Bukan lagi dibicarakan,tapi tindakan nyata Pak Gubernur!. Coba tengok satu persatu Warga Desa di masing-masing Kabupaten, sebutan saja Kabupaten Sumbawa dengan 42 desa di 17 kecamatan dengan jumlah yang terdampak sebanyak 20,189 KK atau 80,765 jiwa.
Begitu juga minimpa Kabupaten Bima dengan 36 desa, 10 kecamatan dengan jumlah 4.190 KK atau 20,918 jiwa. Kabupaten Dompu dengan 33 desa, 8 Kecamatan dengan jumlah terdampak 15,094 KK atau 48,717 jiwa. Dan disudut oleh Kabupaen Sumbawa Barat 13 kelurahan, 3 Kecamatan dengan jumlah terdampak mencapai 2,414 KK atau 10,868 jiwa.
Bukan hanya di pulau Sumbawa dampak kekeringan juga terjadi di Kabupaten Lombok Barat dengan 25 desa, 6 Kecamatan dengan jumlah terdampak mencapai 16,246 kk atau 64,985 jiwa. Kabupaten Lombok Timur dengan 37 desa, 7 kecamatan dengan jumlah terdampak 42,546 KK dan 128,848 jiwa.
Dan alam juga belum bersahabat dengan kabupaten Lombok Tengah, begitu meratanya kekeringan memeliputi 83 desa di sembilan kecamatan dengan jumlah kepala keluarga (KK) yang terdampak mencapai 69,380 KK, dengan 273,967 jiwa.

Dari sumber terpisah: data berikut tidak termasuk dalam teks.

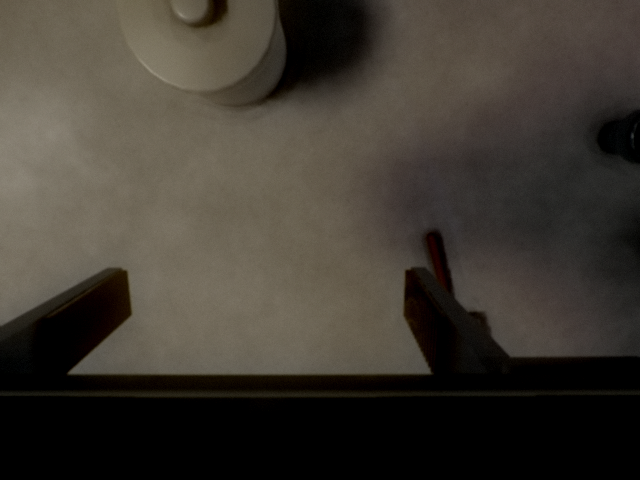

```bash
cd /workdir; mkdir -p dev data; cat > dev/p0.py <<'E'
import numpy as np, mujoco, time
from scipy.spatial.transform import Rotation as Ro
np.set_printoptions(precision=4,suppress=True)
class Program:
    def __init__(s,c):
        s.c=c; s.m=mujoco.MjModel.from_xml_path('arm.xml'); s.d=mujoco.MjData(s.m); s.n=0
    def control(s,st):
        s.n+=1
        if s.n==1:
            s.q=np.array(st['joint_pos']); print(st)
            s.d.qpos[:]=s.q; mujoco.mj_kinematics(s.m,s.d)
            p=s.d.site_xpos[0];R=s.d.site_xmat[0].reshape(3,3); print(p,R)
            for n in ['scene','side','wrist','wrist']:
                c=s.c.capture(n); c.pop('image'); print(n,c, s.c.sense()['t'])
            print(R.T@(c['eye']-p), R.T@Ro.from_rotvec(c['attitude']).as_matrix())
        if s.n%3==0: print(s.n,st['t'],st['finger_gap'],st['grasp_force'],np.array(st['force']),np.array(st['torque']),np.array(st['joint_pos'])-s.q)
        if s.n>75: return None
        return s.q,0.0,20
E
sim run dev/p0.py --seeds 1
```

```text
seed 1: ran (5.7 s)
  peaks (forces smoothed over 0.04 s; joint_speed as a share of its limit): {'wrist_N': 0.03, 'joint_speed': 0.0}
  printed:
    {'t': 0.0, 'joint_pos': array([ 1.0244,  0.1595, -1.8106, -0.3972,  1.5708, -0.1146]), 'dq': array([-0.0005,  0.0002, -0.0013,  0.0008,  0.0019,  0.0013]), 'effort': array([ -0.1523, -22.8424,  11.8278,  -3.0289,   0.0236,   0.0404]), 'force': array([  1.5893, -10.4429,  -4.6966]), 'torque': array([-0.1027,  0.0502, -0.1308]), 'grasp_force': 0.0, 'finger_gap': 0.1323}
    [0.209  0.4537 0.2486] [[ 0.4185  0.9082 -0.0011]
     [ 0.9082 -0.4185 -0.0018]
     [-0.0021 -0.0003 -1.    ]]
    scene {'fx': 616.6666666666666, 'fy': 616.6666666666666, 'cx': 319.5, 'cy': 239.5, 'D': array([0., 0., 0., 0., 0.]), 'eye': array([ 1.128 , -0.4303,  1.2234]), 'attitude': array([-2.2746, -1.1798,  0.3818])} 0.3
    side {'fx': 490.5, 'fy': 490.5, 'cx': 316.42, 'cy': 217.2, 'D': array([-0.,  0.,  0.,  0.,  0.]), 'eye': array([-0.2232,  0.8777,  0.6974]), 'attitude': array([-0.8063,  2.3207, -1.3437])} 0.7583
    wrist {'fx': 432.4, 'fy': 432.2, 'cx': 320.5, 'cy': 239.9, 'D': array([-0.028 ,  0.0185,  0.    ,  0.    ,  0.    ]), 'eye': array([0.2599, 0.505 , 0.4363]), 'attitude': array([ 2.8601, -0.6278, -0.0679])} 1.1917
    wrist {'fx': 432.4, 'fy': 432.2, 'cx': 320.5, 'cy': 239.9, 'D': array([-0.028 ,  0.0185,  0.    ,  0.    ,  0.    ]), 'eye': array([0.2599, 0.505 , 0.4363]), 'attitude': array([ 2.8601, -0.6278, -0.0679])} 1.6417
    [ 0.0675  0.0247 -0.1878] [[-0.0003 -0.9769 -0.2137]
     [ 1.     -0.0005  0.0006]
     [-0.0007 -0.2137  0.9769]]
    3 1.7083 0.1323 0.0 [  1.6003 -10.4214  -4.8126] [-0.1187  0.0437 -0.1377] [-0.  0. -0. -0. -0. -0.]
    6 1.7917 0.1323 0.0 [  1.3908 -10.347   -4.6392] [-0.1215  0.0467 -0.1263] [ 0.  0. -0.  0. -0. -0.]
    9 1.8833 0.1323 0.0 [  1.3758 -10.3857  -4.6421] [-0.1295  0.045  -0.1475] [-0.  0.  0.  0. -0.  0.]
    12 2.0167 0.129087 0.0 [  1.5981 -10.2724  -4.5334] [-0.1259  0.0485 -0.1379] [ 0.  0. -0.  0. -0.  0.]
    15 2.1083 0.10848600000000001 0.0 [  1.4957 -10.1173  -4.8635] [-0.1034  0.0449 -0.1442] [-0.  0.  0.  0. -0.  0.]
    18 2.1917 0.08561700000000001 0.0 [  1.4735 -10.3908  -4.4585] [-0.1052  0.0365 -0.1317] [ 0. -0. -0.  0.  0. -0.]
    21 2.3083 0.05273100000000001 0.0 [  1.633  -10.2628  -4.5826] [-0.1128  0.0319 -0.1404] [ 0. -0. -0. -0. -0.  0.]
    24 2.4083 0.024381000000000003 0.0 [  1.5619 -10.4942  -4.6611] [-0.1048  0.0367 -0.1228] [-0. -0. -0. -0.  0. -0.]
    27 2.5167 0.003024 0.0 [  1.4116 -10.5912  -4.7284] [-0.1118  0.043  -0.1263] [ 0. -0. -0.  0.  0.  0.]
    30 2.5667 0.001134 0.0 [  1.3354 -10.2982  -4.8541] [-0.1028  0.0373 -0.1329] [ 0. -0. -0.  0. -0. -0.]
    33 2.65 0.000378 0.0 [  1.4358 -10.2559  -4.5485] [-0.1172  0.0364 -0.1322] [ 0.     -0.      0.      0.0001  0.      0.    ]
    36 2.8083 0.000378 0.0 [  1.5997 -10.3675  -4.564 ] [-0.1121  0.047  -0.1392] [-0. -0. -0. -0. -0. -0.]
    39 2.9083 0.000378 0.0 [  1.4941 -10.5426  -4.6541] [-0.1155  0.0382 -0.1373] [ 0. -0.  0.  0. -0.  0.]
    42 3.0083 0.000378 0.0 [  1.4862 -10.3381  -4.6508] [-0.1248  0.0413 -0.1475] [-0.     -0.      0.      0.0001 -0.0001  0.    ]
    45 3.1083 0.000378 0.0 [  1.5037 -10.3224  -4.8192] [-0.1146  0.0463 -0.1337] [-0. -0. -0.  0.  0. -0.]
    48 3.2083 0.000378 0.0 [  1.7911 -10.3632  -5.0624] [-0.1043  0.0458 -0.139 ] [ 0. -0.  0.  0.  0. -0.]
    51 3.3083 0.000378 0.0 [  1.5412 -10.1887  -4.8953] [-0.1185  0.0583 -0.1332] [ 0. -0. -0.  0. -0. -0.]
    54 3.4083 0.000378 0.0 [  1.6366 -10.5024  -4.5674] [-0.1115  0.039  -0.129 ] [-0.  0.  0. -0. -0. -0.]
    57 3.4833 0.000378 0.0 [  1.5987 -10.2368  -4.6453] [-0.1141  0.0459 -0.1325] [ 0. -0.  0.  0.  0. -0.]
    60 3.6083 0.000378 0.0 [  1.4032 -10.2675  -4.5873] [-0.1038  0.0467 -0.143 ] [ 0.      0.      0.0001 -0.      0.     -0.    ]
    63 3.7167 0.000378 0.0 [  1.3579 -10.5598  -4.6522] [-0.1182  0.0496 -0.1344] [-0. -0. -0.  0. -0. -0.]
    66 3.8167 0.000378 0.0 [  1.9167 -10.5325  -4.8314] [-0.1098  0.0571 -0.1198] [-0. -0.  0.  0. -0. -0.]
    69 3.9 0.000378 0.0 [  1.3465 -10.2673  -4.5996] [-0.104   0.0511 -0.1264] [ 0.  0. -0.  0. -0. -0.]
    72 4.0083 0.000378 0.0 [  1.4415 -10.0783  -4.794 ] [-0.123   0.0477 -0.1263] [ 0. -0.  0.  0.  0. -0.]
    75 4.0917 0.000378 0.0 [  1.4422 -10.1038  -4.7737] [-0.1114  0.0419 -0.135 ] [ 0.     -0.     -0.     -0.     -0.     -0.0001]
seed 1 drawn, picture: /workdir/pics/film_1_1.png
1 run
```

Apa yang sudah dilakukan oleh pemerintah daerah, belum cukup dianggap maksimal dalam menjawab kekeringan yang semakin meluas di NTB.
Banyak langkah dan cara cepat dan tangguh,seperti dilakuka oleh Badan penanggulangan Bencana Daerah NTB, dengan mengirim dan menyediakan cadangan air bersih.
Dan bisa saja dilakukan oleh BPBD di tingkat Kabupaten, kalau hanya sekedar menyediakan cadangan air untuk warga Desa. Tapi itulah tanggungjawab seorang Gubernur yang sudah dimandatkan oleh warga NTB untuk mengurus sebaiknya ssbagaimana yang diamanatkan juga oleh UUD 45.
Itu tentu sebagai upaya dan langkah antisipatif, agar warga NTB yang terdanpak kekeringan dan Leticia air bisa menikmati. Tentu Ini tdak cukup dengan langkah-langkah antisipatif, jika saja ditahun depan dan tahun berikutnya minimpa NTB Lagi dengan bencana kekeringan lagi.
Maka Misi asri dan lestari, bukan sekedar canflanse untuk meyakinkan publik, menjaga hutan dari penambah, illegal logging dan menyediakan cadangan air hutan adalah tanggungjawab jawab bersama. Walhualam bissawab.